A standardized mixin for creating form-associated custom elements using a standardized validation function pattern.

Install

# npm
npm install @open-wc/form-control

# yarn
yarn add @open-wc/form-control

Usage

After importing, create a web component class that extends the mixin, and provide your desired base class as the input to FormControlMixin.

Public API

The FormControlMixin adds several methods to the element's prototype

setValue

setValue(value: FormData) => void

The setValue method takes an argument of FormValue which is equal to string | FormData | FileData | null. This the value passed into this method will be attached to the element's parent form using the element's name attribute.

A common use case for this would look something like the following

import { FormControlMixin } from '@open-wc/form-control';

class CustomFormControl extends FormControlMixin(HTMLElement) {
  private _value: string;

  set value(newValue: string) {
    this._value = newValue;
    this.setValue(newValue);
  }

  get value(): string {
    return this._value;
  }
}

The above example—using HTMLElement as the mixed class—will now respond to changes to the element's value property by attaching the element's value to its associated form.

Using LitElement the above example might look like:

import { LitElement } from 'lit';
import { property } from 'lit/decorators.js';
import { FormControlMixin } from '@open-wc/form-control';

export class CustomControlLit extends FormControlMixin(LitElement) {
  @property()
  value: string = '';

  updated(changedProperties: Map<string, unknown>): void {
    if (changedProperties.has('value')) {
      this.setValue(this.value);
    }
  }
}

shouldFormValueUpdate

shouldFormValueUpdate() => boolean

The shouldFormValueUpdate method is called internally before a call to ElementInternals.prototype.setFormValue. If the method returns true the value passed ot setValue will be added to the form; otherwise an empty value will be passed. This is useful for emulating behavior like that of a radio or checkbox.

import { FormControlMixin } from '@open-wc/form-control';

export class CustomControl extends FormControlMixin(HTMLElement) {
  _checked = false;
  _value = '';

  set checked(newChecked: boolean) {
    this._checked = newChecked;
    this.setValue(this.value);
  }

  get checked(): boolean {
    return this._checked;
  }

  set value(newValue: string) {
    this._value = newValue;
    this.setValue(newValue);
  }

  get value(): string {
    return this._value;
  }

  shouldFormValueUpdate(): boolean {
    return this.checked;
  }
}

For LitElement this example might look like

import { LitElement } from 'lit';
import { property } from 'lit/decorators.js';
import { FormControlMixin } from '@open-wc/form-control';

export class CustomControlWithLit extends FormControlMixin(LitElement) {
  @property({ type: Boolean })
  checked = false;

  @property()
  value = '';

  shouldFormValueUpdate(): boolean {
    return this.checked;
  }

  updated(changedValues: Map<string, unknown>): void {
    if (changedProperties.has('checked') || changedProperties.has('value')) {
      this.setValue(this.value);
    }
  }
}

Both of the above examples will update the element's form value when either the checked or value properties are set.

resetFormControl

resetFormControl() => void

The resetFormControl lifecycle method is called when a control's form is reset either via a button or the HTMLFormElement.prototype.reset method. This is a place to clean up the form control's values and settings. For example, if creating a custom checkbox or radio button, you might use this method to restore the element's checked state.
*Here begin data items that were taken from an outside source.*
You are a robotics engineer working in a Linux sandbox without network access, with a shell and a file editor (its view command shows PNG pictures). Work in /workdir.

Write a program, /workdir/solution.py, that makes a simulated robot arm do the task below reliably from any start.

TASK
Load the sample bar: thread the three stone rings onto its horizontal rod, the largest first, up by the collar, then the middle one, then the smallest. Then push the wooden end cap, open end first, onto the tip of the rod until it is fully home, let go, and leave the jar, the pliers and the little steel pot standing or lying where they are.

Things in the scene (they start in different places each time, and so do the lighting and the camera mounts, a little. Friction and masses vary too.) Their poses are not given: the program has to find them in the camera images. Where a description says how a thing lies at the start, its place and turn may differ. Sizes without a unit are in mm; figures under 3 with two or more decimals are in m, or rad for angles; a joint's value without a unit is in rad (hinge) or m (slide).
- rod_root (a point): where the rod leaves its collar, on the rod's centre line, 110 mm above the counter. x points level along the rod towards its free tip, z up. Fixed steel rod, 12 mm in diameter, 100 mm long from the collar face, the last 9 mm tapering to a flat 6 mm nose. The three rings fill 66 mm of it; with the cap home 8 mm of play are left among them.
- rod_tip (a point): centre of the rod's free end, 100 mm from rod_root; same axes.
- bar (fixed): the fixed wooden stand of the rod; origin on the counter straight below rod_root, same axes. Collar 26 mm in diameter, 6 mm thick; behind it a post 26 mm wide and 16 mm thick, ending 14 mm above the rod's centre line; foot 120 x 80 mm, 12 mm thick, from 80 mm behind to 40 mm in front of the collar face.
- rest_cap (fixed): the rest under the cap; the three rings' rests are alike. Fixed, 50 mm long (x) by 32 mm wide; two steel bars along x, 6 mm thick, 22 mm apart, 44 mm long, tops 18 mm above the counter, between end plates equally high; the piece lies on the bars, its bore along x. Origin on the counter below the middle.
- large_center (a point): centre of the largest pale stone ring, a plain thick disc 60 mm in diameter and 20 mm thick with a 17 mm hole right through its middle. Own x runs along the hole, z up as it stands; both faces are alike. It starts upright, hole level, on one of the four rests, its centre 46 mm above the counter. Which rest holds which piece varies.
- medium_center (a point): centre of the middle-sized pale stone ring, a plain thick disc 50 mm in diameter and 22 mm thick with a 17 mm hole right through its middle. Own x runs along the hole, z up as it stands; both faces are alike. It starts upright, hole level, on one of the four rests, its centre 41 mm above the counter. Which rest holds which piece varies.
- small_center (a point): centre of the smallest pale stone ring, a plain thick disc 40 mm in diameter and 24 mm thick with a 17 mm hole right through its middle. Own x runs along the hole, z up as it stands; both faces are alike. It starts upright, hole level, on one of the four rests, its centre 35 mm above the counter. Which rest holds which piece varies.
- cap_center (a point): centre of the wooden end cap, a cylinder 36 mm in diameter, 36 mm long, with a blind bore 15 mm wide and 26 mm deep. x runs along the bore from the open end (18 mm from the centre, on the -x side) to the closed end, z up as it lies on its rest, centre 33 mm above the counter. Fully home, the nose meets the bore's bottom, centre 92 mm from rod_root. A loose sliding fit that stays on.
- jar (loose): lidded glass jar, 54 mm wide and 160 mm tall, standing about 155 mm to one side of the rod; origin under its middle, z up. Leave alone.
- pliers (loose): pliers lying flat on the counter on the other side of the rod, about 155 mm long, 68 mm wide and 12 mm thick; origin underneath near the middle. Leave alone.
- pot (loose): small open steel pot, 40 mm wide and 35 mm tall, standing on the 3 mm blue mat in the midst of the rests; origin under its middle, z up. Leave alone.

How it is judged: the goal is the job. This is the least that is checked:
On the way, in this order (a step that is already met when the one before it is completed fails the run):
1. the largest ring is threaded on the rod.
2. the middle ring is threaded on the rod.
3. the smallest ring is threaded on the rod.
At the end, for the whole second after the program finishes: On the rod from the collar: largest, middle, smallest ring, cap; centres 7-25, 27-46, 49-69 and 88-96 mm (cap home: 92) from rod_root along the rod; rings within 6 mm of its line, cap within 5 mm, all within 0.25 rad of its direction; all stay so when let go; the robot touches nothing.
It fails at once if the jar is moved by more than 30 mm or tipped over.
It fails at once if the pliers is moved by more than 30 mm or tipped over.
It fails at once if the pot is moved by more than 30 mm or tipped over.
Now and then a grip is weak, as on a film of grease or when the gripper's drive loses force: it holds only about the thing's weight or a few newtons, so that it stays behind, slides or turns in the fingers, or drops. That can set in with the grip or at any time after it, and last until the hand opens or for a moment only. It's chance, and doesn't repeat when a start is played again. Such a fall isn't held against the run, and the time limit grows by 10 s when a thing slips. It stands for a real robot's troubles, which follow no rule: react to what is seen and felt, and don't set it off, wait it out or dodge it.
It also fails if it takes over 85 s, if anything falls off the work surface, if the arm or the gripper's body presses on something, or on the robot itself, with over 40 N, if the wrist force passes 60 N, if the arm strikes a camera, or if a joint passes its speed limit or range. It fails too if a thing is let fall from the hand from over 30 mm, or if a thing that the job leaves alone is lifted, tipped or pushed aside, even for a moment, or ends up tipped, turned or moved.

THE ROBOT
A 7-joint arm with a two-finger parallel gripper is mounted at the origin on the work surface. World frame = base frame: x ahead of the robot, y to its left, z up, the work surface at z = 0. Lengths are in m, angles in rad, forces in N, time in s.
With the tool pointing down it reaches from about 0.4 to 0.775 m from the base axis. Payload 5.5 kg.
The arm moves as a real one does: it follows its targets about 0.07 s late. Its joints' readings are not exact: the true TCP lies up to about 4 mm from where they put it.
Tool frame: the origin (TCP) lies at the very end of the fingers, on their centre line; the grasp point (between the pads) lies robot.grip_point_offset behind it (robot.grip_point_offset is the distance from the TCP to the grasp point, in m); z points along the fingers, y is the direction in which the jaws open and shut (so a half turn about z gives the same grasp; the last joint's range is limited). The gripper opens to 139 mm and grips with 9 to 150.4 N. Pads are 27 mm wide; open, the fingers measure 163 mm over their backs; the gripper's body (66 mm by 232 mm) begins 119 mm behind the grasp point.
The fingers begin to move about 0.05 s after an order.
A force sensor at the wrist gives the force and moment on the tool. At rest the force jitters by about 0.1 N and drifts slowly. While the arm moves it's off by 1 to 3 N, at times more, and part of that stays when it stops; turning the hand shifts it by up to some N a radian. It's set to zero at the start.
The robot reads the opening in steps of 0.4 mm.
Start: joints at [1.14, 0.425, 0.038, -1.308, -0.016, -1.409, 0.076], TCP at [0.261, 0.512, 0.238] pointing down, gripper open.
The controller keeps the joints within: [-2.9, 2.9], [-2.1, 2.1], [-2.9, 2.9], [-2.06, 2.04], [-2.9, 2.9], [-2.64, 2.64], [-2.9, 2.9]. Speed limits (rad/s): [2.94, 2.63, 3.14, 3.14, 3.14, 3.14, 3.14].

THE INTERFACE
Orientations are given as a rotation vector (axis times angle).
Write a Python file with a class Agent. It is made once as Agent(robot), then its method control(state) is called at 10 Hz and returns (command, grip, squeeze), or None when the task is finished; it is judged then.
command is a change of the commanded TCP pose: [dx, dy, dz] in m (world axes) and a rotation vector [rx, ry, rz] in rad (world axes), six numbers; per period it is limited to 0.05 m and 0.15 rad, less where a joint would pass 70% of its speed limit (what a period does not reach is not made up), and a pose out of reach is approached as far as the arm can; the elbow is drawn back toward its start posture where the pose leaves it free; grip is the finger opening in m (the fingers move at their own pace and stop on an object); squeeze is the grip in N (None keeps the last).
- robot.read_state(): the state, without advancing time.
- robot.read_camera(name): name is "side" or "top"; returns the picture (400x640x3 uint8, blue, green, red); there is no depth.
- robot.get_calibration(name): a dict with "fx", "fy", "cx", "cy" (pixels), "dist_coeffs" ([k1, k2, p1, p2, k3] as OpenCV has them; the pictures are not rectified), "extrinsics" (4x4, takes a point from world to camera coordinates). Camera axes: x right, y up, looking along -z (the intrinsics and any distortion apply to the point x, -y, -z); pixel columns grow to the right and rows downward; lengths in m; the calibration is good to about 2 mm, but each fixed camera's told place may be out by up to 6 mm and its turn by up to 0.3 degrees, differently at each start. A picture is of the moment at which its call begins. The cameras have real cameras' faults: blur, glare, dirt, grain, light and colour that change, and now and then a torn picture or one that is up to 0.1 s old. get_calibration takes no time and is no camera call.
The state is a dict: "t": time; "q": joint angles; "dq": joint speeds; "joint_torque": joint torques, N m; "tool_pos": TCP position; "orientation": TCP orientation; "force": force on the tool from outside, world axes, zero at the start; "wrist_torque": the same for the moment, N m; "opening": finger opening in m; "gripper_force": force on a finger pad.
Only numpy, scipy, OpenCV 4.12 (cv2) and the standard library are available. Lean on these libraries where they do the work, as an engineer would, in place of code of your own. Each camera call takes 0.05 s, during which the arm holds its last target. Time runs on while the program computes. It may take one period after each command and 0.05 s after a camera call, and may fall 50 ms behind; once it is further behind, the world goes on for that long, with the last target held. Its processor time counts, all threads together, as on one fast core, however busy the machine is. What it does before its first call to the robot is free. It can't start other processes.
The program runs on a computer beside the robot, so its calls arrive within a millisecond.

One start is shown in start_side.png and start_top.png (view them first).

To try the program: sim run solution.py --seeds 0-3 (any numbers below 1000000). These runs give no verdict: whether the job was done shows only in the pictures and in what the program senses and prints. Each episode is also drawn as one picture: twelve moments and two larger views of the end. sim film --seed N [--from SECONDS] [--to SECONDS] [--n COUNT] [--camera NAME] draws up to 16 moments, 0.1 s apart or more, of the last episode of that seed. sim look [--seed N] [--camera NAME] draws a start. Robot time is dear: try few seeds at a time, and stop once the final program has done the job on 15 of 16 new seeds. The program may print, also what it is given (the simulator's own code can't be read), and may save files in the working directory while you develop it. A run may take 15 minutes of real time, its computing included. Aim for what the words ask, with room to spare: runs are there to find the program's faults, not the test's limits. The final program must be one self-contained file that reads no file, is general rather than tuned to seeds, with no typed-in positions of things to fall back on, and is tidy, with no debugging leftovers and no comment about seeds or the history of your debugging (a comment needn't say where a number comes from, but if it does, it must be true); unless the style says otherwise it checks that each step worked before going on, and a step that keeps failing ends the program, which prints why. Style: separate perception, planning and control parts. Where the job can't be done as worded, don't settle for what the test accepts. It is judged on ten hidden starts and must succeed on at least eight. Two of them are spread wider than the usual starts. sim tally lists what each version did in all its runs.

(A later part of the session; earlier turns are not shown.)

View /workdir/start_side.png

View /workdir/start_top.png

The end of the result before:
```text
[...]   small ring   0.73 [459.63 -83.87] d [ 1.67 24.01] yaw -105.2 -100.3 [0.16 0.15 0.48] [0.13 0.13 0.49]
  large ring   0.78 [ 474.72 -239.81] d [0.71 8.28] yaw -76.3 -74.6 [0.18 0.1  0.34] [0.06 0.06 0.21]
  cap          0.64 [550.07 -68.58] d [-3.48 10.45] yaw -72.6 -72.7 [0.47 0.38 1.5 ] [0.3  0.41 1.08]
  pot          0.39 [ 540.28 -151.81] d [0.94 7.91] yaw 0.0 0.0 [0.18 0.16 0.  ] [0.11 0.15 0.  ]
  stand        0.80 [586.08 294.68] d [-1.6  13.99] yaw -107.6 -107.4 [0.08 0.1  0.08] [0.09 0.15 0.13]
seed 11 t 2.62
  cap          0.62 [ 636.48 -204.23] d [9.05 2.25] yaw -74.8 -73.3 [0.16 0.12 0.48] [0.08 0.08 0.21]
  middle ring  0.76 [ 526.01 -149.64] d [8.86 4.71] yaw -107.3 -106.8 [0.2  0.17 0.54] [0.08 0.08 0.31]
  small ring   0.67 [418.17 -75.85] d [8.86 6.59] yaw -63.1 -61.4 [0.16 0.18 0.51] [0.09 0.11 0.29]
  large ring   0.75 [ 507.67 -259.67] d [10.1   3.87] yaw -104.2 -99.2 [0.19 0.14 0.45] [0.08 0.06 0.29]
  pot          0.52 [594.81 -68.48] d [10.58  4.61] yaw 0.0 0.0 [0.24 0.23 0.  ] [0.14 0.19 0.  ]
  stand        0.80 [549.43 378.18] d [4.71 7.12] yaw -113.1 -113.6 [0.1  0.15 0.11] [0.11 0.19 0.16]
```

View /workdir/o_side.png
import { FormControlMixin } from '@open-wc/form-control';

export class CustomControl extends FormControlMixin(HTMLElement) {
  /** Built on from the exampels in setValue and shouldFormValueUpdate */

  resetFormControl(): void {
    this.checked = this.hasAttribute('checked');
  }
}

validityCallback

validityCallback(key: keyof ValidityState) => string | void

The validityCallback is used to override the controls' validity message for a given Validator key. This has the highest level of priority when setting a validationMessage, so use this method wisely.

To use this method you must also call the the FormControlMixin's validation API. The following example will be the same for both HTMLElement and LitElement and assumes the built-in requiredValidator is used.

import { FormControlMixin, requiredValidator } from '@open-wc/form-control';

export class CustomControl extends FormControlMixin(HTMLElement) {
  static formControlValidators = [requiredValidator];

  validityCallback(key: keyof ValidityState): boolean {
    if (key === 'valueMissing') {
      return 'This is a custom error message for valueMissing errors';
    }
  }
}

validationTarget

The validationTarget is required when using the validation API should be an element inside the custom element's shadow root that is capable of receiving focus. Per the DOM spec (and accessibility best practices) the first validation target in source order will receive focus whenever a form is submitted or the element's requestValidity method is called.

In the event a control becomes invalid, this item will be focused on form submit for accessibility purposes. Failure to do so will cause an error to throw.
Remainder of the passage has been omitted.